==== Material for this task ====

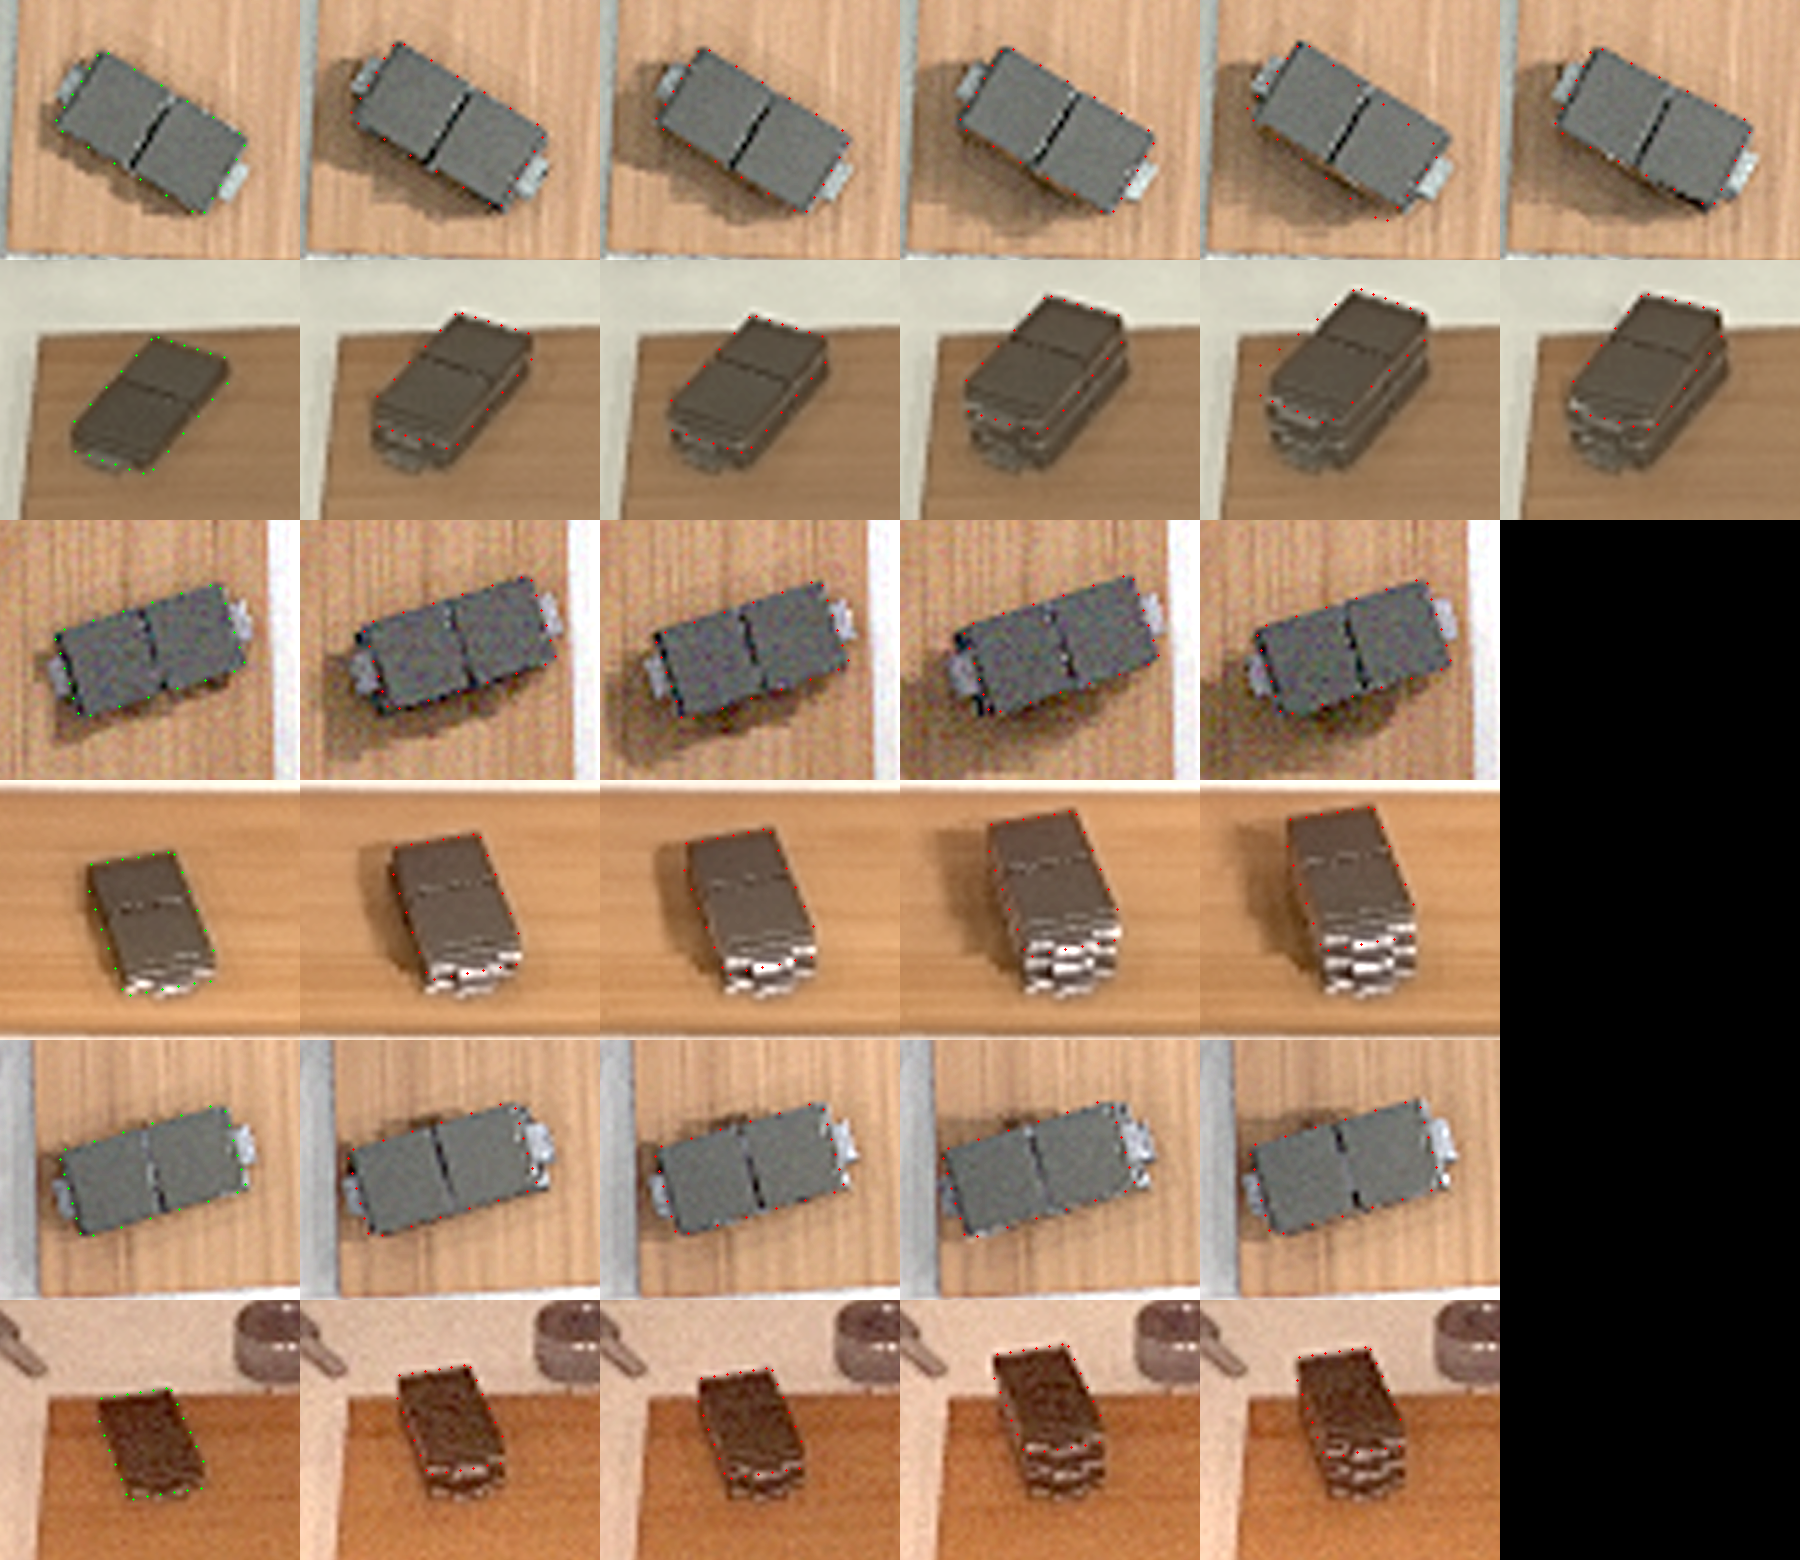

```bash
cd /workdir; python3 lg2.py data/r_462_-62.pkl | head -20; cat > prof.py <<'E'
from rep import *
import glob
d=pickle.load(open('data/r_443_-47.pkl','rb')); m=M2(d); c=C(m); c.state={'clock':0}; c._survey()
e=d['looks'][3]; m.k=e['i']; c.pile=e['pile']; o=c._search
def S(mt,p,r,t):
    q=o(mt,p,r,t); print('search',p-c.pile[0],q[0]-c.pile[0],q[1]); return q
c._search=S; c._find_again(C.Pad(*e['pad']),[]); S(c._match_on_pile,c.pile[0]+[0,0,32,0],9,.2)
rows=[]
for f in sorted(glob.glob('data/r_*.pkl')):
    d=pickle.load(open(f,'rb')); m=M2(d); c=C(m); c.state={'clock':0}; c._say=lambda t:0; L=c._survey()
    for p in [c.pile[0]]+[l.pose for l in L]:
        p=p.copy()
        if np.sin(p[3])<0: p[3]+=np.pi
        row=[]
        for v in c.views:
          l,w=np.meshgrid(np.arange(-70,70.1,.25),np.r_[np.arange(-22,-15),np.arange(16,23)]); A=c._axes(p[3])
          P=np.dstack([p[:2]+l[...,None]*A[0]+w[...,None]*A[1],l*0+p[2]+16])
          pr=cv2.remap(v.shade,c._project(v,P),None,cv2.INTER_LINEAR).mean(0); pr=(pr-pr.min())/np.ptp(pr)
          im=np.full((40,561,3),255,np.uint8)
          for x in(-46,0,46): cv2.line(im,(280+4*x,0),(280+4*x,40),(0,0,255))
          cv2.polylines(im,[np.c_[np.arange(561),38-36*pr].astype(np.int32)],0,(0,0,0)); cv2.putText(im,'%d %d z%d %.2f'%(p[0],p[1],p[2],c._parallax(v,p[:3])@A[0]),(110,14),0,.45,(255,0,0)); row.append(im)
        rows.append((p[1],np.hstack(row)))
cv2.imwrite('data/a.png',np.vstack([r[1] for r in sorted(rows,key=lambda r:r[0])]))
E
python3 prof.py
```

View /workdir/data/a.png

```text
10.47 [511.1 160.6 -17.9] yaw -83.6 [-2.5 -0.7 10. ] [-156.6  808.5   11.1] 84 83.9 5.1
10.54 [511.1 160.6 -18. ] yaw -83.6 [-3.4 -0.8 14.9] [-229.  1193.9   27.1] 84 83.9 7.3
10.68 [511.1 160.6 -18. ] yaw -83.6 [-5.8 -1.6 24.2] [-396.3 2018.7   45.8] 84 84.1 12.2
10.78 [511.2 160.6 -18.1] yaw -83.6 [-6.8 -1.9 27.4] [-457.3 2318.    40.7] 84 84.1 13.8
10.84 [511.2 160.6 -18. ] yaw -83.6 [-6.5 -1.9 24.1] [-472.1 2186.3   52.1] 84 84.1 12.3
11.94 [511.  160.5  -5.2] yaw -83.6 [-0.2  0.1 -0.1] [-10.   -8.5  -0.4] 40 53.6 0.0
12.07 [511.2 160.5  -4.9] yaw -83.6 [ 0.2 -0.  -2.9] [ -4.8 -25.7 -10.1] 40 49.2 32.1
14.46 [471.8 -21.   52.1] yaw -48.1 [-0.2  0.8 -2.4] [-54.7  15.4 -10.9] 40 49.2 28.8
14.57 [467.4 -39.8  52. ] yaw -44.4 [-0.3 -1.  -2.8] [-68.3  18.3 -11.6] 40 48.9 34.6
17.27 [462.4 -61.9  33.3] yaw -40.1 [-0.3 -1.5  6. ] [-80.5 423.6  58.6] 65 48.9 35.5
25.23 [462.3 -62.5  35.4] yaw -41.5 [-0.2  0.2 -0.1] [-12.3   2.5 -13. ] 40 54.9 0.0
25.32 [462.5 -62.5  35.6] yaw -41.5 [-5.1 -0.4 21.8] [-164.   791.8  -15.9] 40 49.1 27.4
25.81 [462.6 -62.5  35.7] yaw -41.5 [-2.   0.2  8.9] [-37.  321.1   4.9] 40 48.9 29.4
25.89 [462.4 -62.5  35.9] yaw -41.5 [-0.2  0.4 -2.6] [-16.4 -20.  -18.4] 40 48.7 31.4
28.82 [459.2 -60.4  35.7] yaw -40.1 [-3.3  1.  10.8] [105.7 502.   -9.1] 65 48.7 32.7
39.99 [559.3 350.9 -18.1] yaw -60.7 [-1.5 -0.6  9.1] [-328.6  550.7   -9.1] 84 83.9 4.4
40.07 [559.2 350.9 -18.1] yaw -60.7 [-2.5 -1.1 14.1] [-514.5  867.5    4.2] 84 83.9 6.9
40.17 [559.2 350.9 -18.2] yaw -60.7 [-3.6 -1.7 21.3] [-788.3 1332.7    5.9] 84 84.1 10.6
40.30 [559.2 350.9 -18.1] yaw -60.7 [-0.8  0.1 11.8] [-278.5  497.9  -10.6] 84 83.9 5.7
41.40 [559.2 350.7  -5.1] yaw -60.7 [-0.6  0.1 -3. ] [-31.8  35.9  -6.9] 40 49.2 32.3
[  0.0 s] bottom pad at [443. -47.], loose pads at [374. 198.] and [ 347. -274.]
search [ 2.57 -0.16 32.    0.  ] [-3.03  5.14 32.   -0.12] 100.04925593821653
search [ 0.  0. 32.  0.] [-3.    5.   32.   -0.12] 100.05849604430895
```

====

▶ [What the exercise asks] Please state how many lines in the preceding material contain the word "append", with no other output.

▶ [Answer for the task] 2